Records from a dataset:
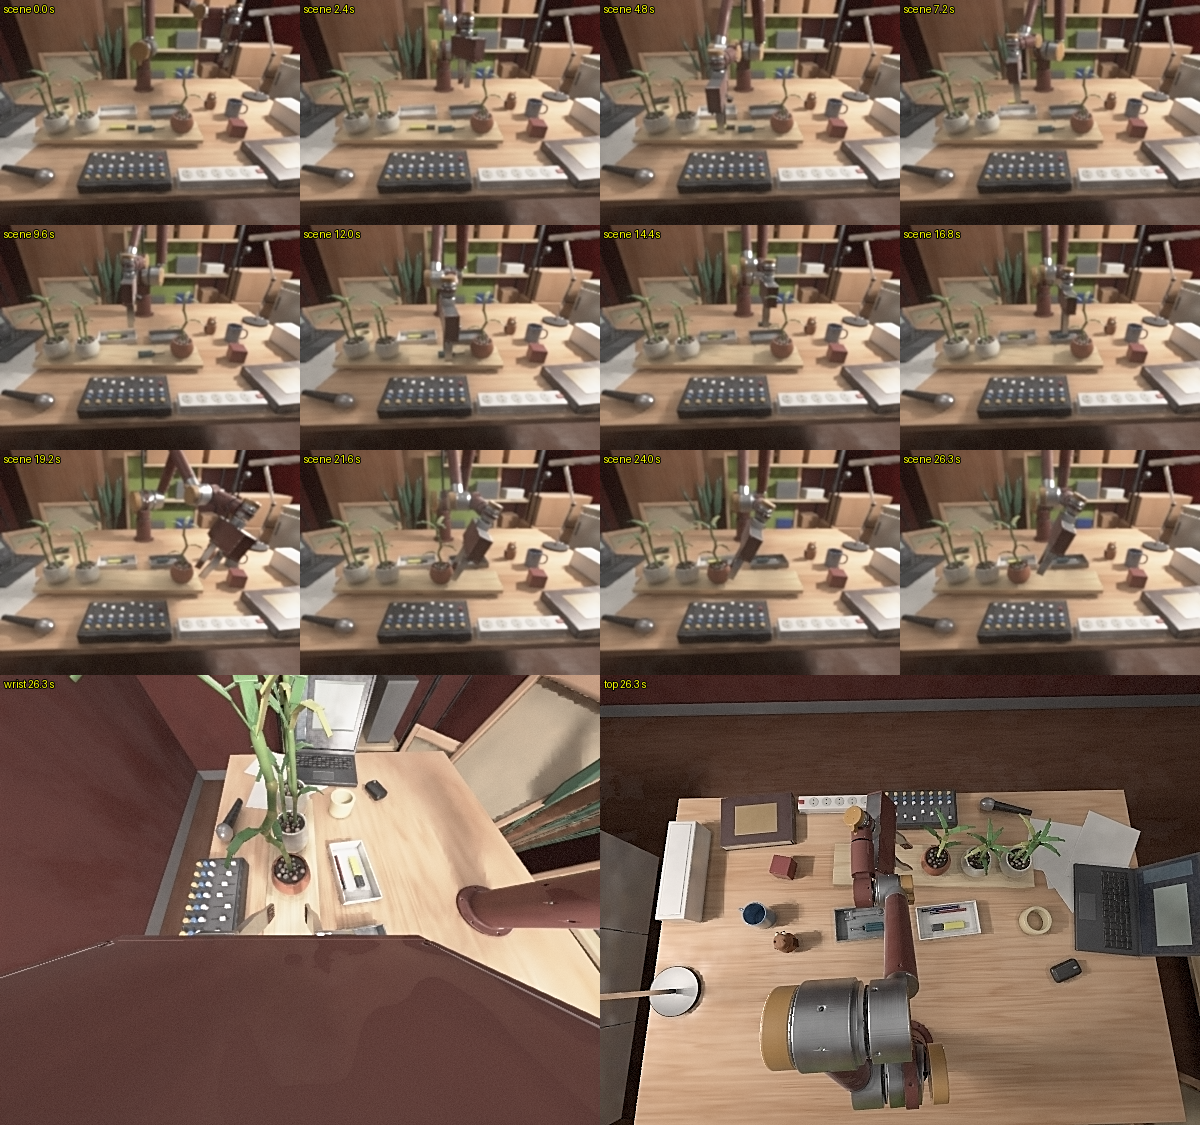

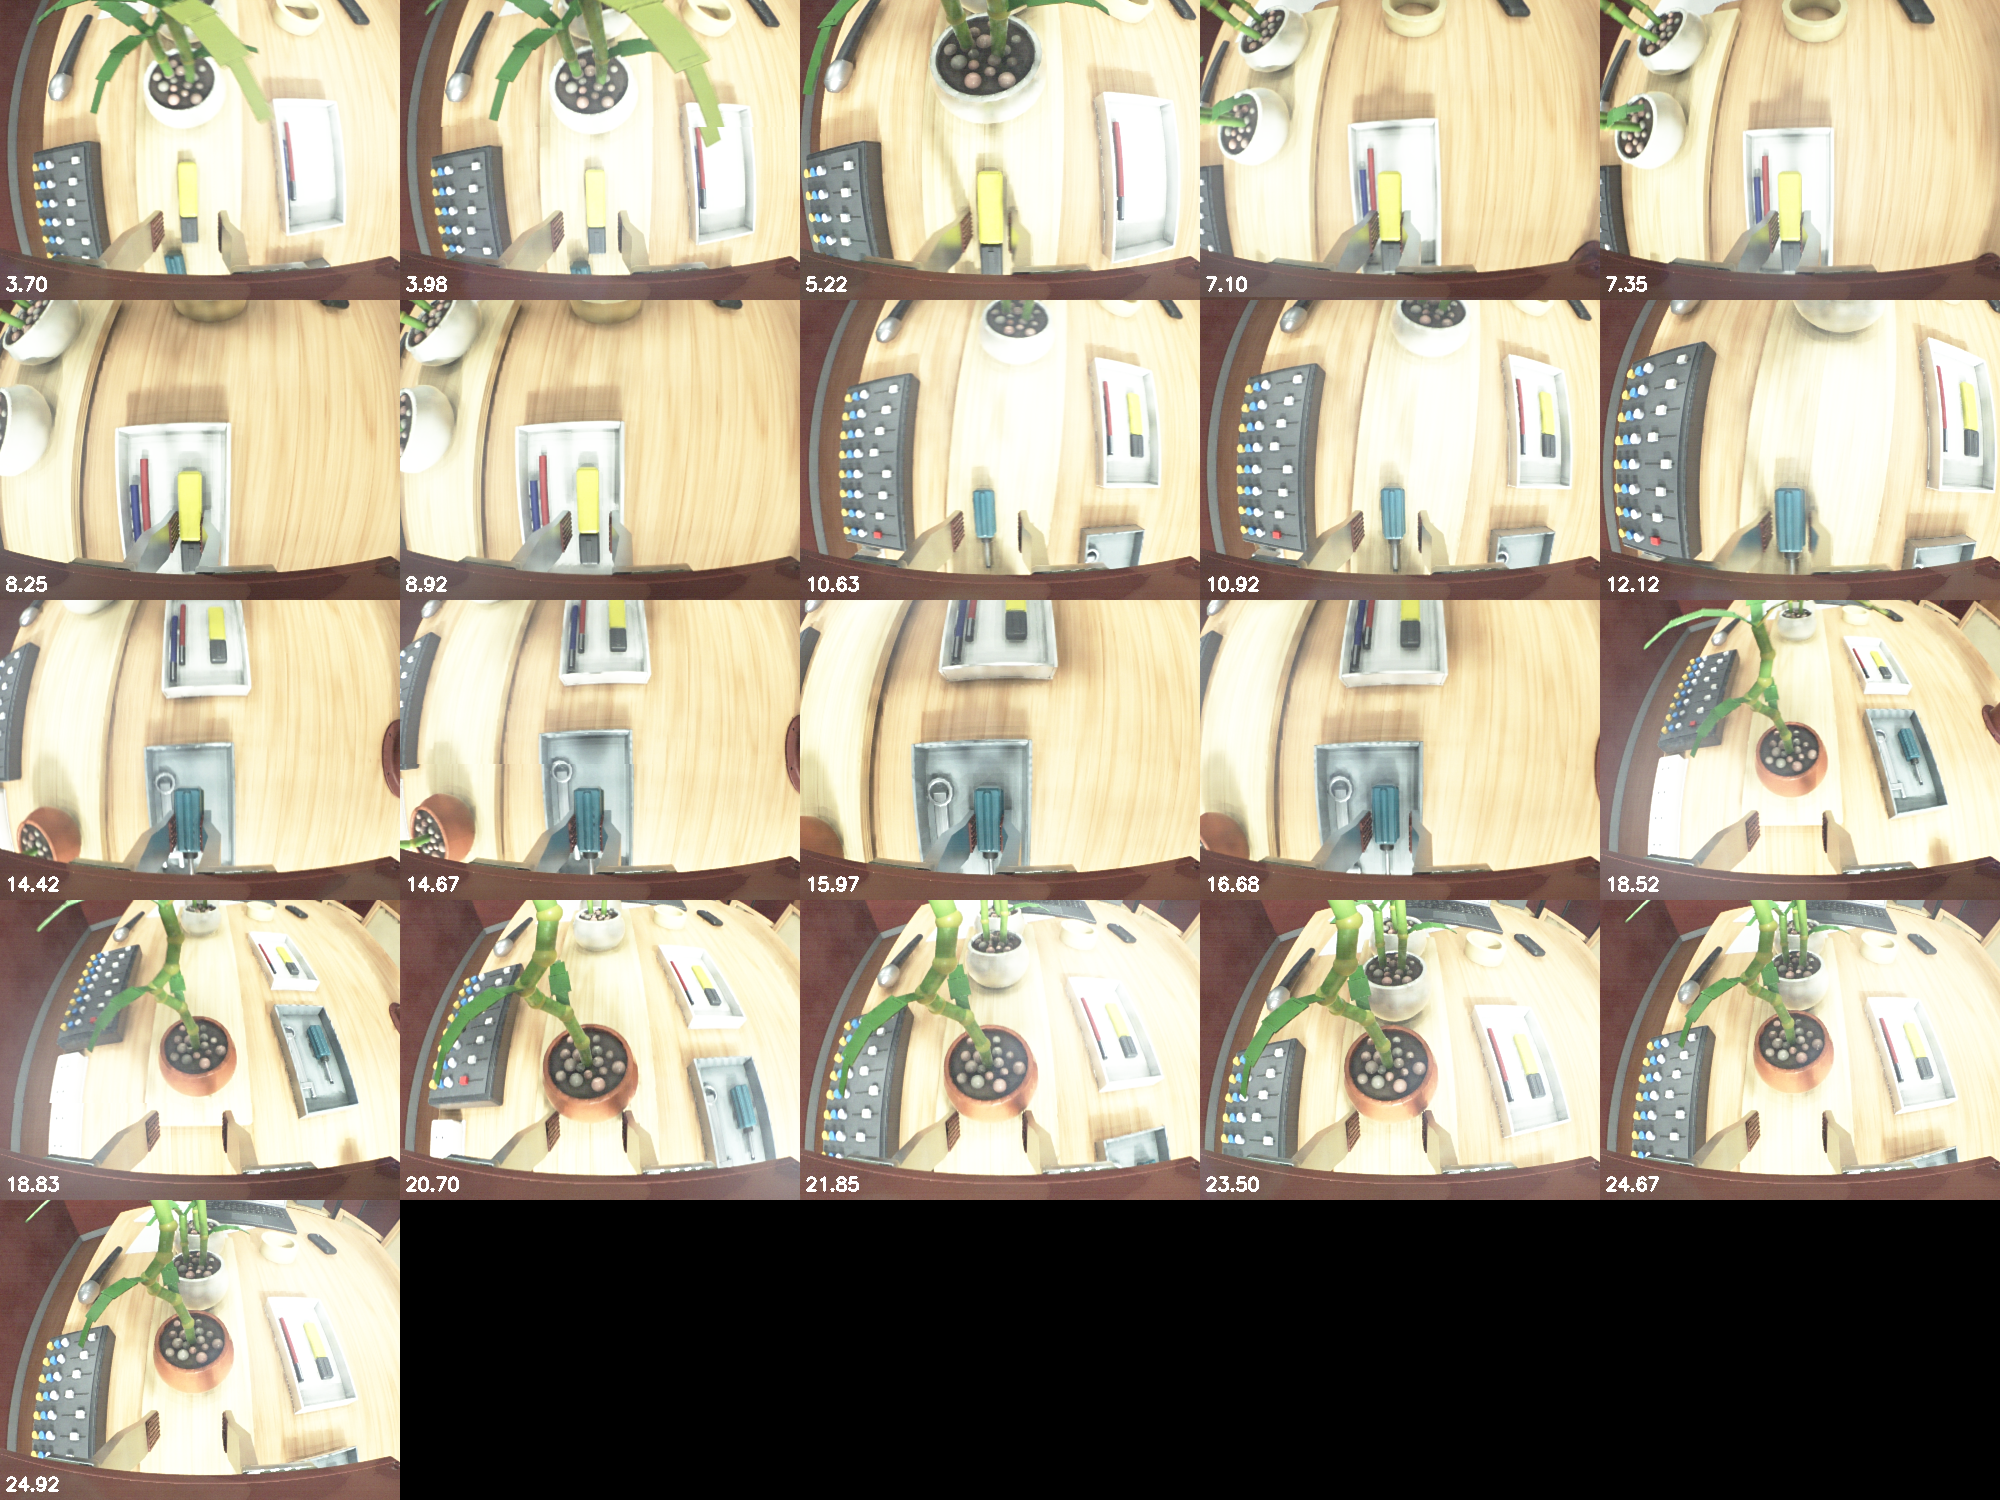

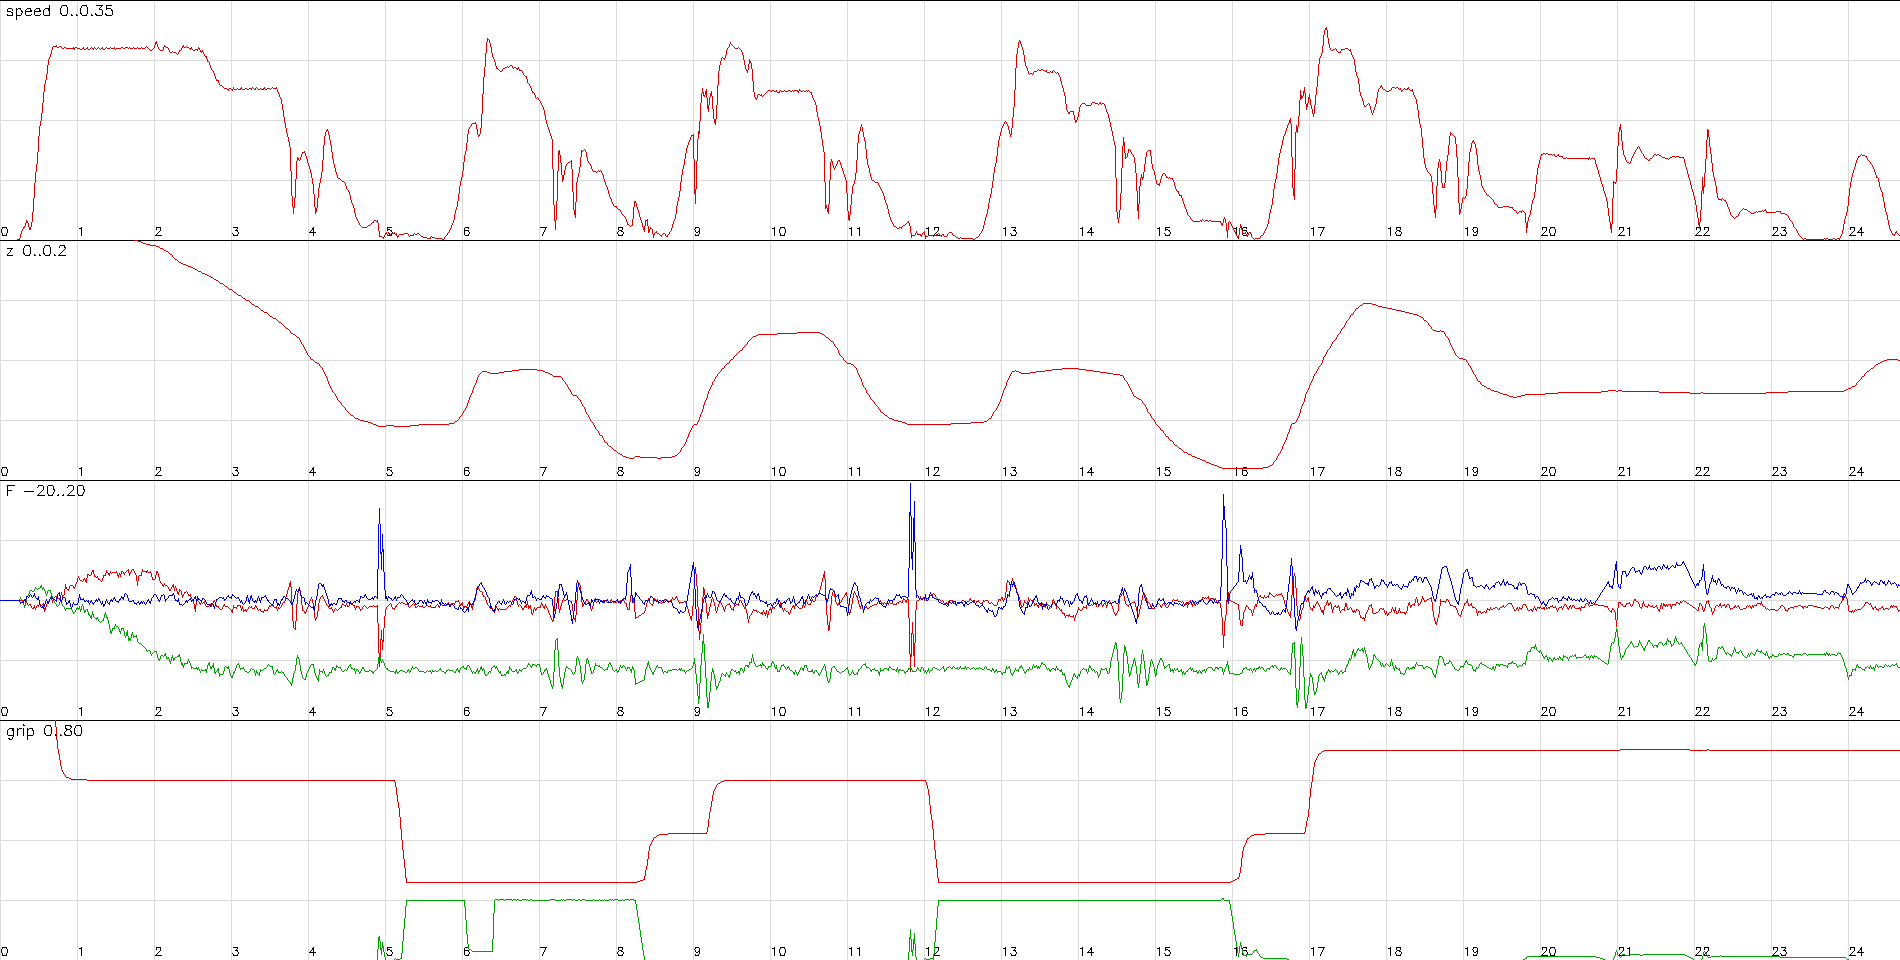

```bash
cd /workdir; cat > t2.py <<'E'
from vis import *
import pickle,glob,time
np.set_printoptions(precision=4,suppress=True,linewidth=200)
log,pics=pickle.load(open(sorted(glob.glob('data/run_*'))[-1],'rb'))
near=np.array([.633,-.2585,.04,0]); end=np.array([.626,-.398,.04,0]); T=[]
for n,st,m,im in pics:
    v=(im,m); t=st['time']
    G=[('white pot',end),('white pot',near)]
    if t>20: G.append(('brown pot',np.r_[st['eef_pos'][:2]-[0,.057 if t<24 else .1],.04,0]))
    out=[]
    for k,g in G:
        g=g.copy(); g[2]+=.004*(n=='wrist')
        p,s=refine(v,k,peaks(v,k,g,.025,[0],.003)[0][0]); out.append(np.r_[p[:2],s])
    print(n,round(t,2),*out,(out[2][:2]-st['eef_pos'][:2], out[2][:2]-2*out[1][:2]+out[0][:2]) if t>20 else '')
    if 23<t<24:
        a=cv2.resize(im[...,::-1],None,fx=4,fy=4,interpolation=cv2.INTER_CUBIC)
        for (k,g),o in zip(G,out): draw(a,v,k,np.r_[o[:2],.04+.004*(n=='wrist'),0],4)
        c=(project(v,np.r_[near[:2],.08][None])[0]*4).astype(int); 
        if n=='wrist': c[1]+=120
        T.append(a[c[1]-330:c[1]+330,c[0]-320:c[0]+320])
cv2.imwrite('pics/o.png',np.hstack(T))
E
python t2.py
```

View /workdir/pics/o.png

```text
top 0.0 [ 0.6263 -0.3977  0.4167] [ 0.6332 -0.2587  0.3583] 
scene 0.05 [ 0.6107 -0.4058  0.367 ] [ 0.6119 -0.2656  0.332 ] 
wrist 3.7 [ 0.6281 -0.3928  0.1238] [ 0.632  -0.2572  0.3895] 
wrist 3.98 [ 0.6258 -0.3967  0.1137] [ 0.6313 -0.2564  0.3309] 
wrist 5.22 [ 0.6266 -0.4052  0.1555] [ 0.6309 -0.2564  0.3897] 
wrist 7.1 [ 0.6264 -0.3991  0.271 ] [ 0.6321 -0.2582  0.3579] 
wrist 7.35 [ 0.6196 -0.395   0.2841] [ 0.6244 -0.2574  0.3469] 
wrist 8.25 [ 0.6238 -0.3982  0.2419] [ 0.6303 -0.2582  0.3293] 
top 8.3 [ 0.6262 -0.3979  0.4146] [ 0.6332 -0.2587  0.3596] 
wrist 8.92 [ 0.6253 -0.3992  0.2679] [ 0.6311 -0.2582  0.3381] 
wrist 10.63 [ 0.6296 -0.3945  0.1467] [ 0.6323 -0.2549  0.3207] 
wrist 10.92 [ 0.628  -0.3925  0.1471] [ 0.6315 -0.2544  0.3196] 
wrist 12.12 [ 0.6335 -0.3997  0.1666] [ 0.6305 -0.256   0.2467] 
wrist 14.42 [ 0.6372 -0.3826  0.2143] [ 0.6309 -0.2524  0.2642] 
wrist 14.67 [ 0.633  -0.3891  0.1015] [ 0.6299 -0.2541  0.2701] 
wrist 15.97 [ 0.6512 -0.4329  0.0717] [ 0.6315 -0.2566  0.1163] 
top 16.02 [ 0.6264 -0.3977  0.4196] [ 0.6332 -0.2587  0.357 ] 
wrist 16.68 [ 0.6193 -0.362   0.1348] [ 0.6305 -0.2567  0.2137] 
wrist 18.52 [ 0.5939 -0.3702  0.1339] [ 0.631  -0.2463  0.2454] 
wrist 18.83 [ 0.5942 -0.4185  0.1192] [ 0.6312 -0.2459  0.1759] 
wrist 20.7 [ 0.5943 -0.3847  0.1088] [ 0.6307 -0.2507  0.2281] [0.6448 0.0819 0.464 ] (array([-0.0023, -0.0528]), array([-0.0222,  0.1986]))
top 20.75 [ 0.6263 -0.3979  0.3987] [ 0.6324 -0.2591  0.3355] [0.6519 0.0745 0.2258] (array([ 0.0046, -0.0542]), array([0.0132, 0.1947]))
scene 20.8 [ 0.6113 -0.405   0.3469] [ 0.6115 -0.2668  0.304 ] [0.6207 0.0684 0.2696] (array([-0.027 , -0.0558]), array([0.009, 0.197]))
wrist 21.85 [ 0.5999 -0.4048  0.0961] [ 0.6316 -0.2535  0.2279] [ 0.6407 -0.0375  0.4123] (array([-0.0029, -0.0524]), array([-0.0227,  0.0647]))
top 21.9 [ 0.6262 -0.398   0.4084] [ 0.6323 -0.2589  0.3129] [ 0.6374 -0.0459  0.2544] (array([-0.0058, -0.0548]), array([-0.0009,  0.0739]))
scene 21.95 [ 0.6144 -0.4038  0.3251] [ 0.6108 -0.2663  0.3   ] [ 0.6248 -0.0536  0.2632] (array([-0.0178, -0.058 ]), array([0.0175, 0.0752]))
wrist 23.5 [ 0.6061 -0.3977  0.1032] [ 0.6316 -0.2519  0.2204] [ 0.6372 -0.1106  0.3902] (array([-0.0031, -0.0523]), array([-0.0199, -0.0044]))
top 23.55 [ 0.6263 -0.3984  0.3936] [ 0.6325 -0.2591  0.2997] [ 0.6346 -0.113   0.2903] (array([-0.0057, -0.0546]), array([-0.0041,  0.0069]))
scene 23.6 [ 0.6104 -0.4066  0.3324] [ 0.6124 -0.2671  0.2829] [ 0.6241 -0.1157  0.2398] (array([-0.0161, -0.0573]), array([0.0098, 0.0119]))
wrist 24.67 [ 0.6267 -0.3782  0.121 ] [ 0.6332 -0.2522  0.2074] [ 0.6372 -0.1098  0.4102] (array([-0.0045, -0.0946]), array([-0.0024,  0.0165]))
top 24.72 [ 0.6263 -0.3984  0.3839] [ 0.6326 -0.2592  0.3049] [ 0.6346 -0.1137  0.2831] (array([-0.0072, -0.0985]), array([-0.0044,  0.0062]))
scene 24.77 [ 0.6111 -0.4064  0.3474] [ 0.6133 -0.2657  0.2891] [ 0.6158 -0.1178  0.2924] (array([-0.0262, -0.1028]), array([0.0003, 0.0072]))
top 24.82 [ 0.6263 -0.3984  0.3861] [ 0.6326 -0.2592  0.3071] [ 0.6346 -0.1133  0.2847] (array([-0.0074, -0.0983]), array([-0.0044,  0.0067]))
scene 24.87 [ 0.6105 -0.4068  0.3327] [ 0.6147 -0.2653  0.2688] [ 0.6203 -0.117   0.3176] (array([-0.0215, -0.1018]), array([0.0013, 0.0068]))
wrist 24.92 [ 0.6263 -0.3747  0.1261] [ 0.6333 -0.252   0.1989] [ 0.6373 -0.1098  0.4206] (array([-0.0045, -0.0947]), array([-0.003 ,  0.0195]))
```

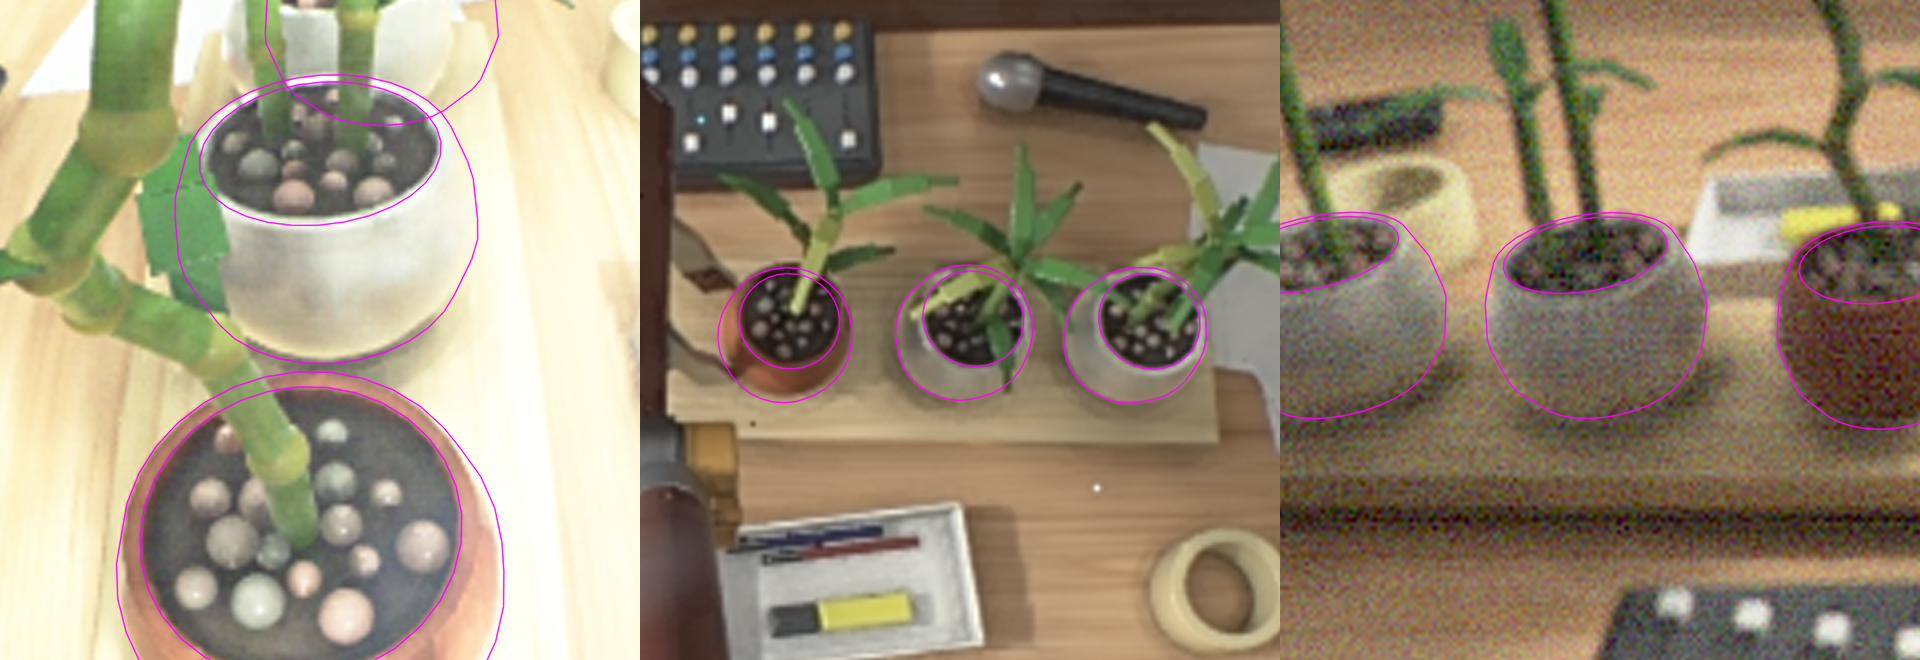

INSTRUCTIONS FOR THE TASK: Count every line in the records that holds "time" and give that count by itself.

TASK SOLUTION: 2